On Friday September 29th, the Department of Energy released a Notice of Proposed Rulemaking proposing a rule for action by the Federal Energy Regulatory Commission (FERC). The notice calls on FERC to create new rules for how grid operators value “reliability and resilience” in electricity generation. While the proposed rule is limited in specifics, the essence of the proposal is to guarantee cost recovery for “fuel-secure” power generation units, defined as units with a 90-day fuel supply stored on site. While no specific types of generation units are mentioned, this on-site storage definition would likely apply to coal-fired, nuclear, and hydropower generation facilities.

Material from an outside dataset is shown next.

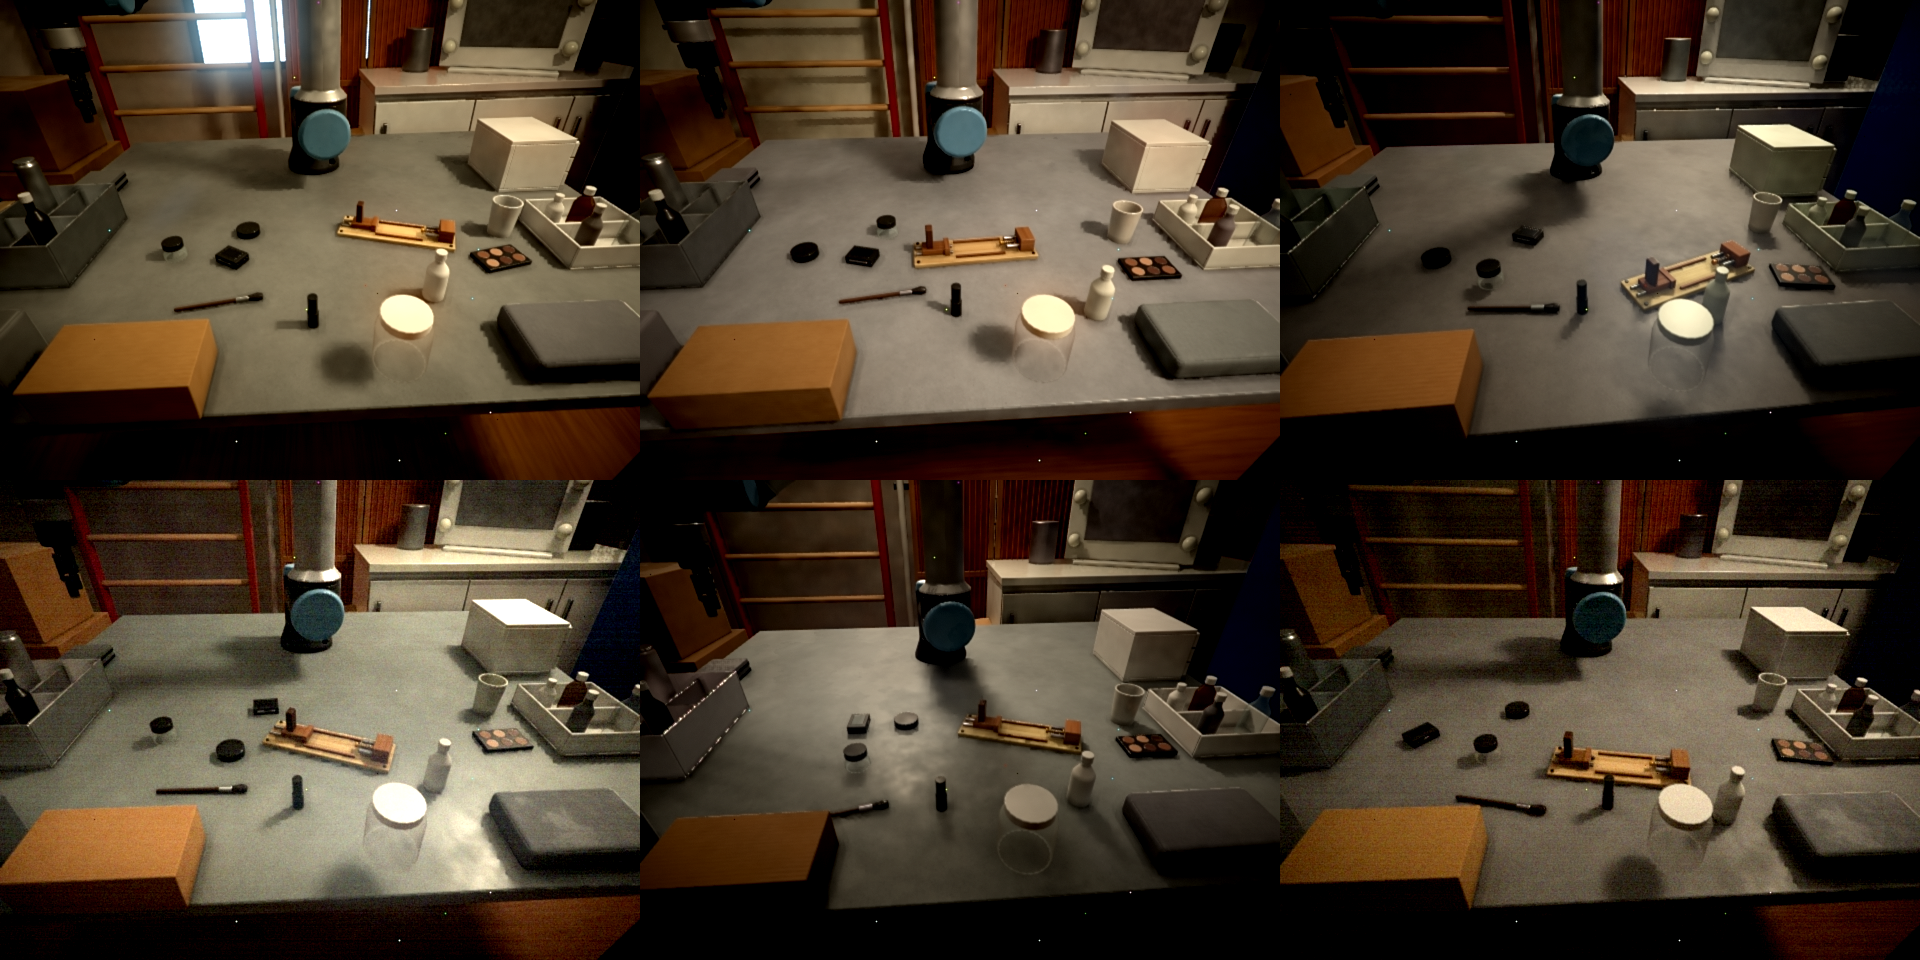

The Department of Energy has identified a real problem here: the importance to the electricity grid of resilient baseload power generally is not adequately valued. The growth of intermittent sources of electricity like wind and solar creates the most acute need for reliable baseload, but the expansion of natural gas generation is an important consideration as well. Natural gas power plants, while providing stable baseload during most circumstances, normally do not store gas supplies on site. Gas is delivered as needed by pipeline. During emergency circumstances, there is the potential for these pipeline supplies to be disrupted. The intermittency of wind and solar and the potential for disruption to natural gas means that maintaining a substantial percentage of generation capacity that is not subject to interruption is a crucial need to ensure the resiliency of the electricity grid during many types of emergency situations.

However, the proposal from the Department of Energy is an excessive and unnecessarily distortive means of pursuing a more appropriate valuation for secure baseload generation capacity. Like using a sledgehammer to swat a fly, this rule would end up causing enormous destruction even if it also managed to provide more resilient baseload capacity. Guaranteeing cost recovery for certain types of generation would destroy electricity markets. For obvious reasons, investors would immediately favor those investments where the government guarantees their returns. Putting the government’s finger on the scale in this way will increase costs and stifle innovation in new means of generation and delivery. What need is there to innovate and to offer more efficient or cheaper electricity if the government is guaranteeing returns for existing processes?

Secretary of Energy Rick Perry has clarified that he intended this proposed rulemaking as a means of starting a conversation, encouraging FERC to consider these resiliency issues in its decisions. To that extent, we support the underlying intent of the proposed rulemaking, even if its mechanism is unacceptable.

However, Secretary Perry also made a comment that should be disturbing to anyone who values the benefits of freer markets. In seeking to excuse his department’s massive proposed intervention in electricity markets, Secretary Perry stated there is “no free market in the energy industry.” As this applies to electricity markets today, this is of course true. Electricity is a foundational need for modern life and is thus unsurprisingly subject to extensive regulation. And plenty of that regulation is harmful or foolish, such as the extensive promotion of wind and solar through subsidies like the Production Tax Credit and renewable portfolio mandates. Secretary Perry, though, seems to think that all the existing distortions in electricity markets justify the introduction of even more distortions; because some generation sources are currently favored by government policy, that the “solution” is to introduce government favoritism for Secretary Perry’s preferred generation sources. That is precisely the opposite of a free-market solution: we should be seeking to roll back those existing interventions that distort markets, which is exactly what we intend to pursue in the coming debate on tax reform.

It is worth remembering that as an independent agency, FERC is under no obligation to implement this proposed rule. Given FERC’s procedures and its need to build a docket of evidence before any action, the Commission will certainly not be meeting the Department’s rapid timeframe even should it ultimately take action on this proposal. It would be a welcome development for FERC to include resilience and input supply concerns in its decision making process, but this proposed rule from the Department of Energy is not the right way to go about that task.